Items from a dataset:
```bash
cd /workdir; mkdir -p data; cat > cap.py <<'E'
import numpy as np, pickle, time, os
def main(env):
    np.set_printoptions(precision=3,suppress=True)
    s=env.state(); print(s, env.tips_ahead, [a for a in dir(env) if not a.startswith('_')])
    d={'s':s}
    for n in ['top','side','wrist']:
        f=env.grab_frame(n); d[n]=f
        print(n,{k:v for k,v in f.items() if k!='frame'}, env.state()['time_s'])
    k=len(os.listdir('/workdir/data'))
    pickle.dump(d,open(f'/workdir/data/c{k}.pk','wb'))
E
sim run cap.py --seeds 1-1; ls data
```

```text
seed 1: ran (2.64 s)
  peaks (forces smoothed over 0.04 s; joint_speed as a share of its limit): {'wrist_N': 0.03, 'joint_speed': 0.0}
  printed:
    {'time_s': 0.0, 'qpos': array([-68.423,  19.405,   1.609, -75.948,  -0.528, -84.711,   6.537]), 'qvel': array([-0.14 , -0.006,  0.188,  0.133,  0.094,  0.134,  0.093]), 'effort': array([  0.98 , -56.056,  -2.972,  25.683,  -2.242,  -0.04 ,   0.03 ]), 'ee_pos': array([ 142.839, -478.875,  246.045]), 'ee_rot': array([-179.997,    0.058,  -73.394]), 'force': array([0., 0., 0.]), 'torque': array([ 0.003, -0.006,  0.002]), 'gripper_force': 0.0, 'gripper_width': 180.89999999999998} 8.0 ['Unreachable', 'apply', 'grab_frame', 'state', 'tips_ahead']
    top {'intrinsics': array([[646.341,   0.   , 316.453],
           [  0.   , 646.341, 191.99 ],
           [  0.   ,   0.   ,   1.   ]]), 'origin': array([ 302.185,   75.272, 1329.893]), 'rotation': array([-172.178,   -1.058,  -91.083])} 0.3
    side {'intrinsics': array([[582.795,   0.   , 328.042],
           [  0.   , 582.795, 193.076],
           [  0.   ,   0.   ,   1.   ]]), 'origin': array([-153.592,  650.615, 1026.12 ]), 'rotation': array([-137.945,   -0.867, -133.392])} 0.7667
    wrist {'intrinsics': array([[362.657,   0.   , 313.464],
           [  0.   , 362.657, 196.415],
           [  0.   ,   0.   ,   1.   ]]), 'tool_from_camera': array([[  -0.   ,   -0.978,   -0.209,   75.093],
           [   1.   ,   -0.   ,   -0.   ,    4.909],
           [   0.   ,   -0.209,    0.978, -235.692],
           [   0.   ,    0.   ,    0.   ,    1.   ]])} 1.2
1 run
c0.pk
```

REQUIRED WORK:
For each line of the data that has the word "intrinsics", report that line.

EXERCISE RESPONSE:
    top {'intrinsics': array([[646.341,   0.   , 316.453],
    side {'intrinsics': array([[582.795,   0.   , 328.042],
    wrist {'intrinsics': array([[362.657,   0.   , 313.464],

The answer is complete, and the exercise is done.